- Episode no.: Season 35 Episode 12
- Directed by: Timothy Bailey
- Written by: Ryan Koh
- Production code: 35ABF05
- Original air date: February 25, 2024

Guest appearances
- Matt Berry as Chester Arborday; Rachel Bloom as Annette;

Episode features
- Commentary: Matt Groening Yeardley Smith; Matt Selman;

Episode chronology
| ← Previous "Frinkenstein's Monster" | Next → "Clan of the Cave Mom" |
- The Simpsons season 35

= Lisa Gets an F1 =

"Lisa Gets an F1" is the twelfth episode of the thirty-fifth season of the American animated television series The Simpsons, and the 762nd episode overall. It aired in the United States on Fox on February 25, 2024. The episode was directed by Timothy Bailey and written by Ryan Koh.

In this episode, Lisa begins go-kart racing to deal with her anxiety while Bart befriends her racing rival. Matt Berry and Rachel Bloom guest starred. The episode received positive reviews.

==Plot==
Lisa experiences anxiety as Homer recklessly drives her to her therapy appointment. Her therapist tells Homer and Marge that her anxiety is caused by Homer's behavior while driving. To face her fears, her therapist takes Lisa to a go-kart track and has Lisa drive around the track. She hit a wall of tires, which angers her, but she learns to drive and enjoys it.

Lisa begins to race professionally. Springfield is hosting the next leg of the international children's go-kart circuit, with racer Paolo being the favorite to win. The children attend Springfield Elementary School while they are in town. Bart decides to befriend Paolo for money. In the first race at the go-kart track, Lisa beats Paolo. Watching the race, Homer becomes worried about the dangers of Lisa driving. He later has a nightmare where he bombs Lisa off a track, and he blames himself for bad parenting. Lisa is angered when he unsuccessfully tries to stop her from racing.

The final race takes place on the streets of Springfield. Paolo learns that Bart is Lisa's brother, which ends their friendship. Bart learns that Paolo tampered with Lisa's kart. During the race, Lisa is in the lead, but her kart begins to fall apart. Homer drives his car onto the track and forces the kart to a stop as it crosses the finish line in first place. Homer and Lisa forgive each other.

==Production==
Matt Berry guest starred as Chester Arborday. Berry starred on creator Matt Groening's animated television series Disenchantment. Rachel Bloom reprised her role as Annette. Bloom first appeared in this role in the twenty-ninth season episode "Springfield Splendor." Dan Castellaneta also voiced the role of Paolo, Lisa's racing rival.

==Cultural references==
Homer's nightmare depicts the characters as parodies of the drivers in the video game series Mario Kart as they race on the Rainbow Road track. Lisa, Homer, Milhouse, Nelson, Ralph, and Sherri or Terri are depicted as Mario, Wario, Yoshi, Bowser, Toad, and Princess Peach, respectively. The sequence also depicts Yoshi Milhouse being attacked by a Blue shell. Homer later denies knowing what Mario Kart is.
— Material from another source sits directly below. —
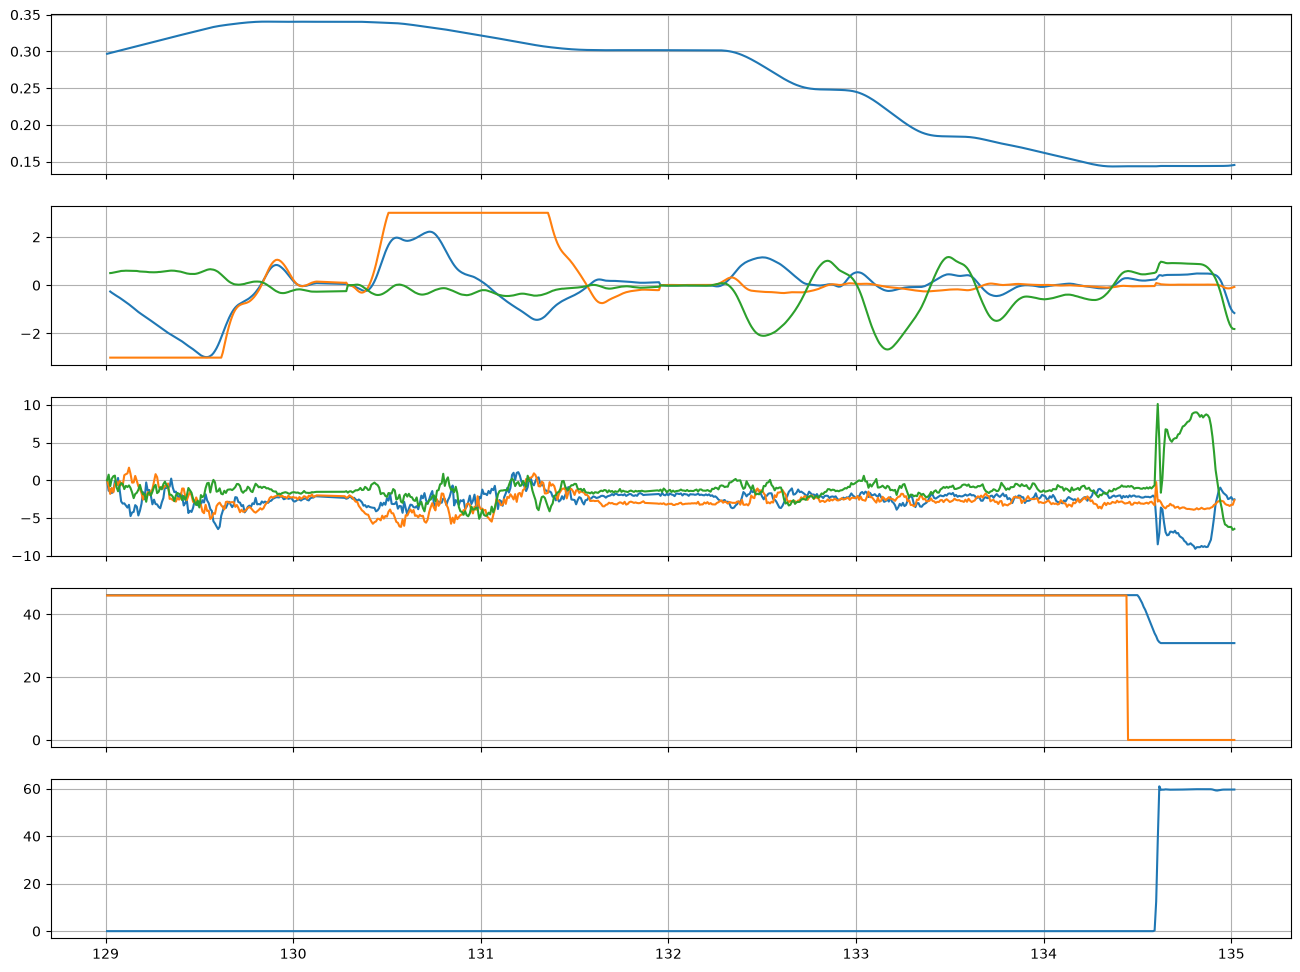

The episode's title is a reference to Formula One, commonly abbreviated "F1", and three previous episodes of the series: season ten's "Lisa Gets an "A"", season two's "Bart Gets an "F"" and "Bart's Dog Gets an "F"".

==Reception==
===Viewing figures===
The episode earned a 0.21 rating with 0.87 million viewers, which was the most-watched show on Fox that night.

===Critical response===
John Schwarz of Bubbleblabber gave the episode an 8.5 out of 10. He liked that an episode with a racing theme was the lead-out of a NASCAR event and highlighted Lisa's use of racing to deal with her anxiety. However, he thought Bart's role was added just to find a reason to include him in the episode.

Mike Celestino of Laughing Place thought the episode was funny and liked the animation of the action sequences. He also highlighted the performance by Matt Berry.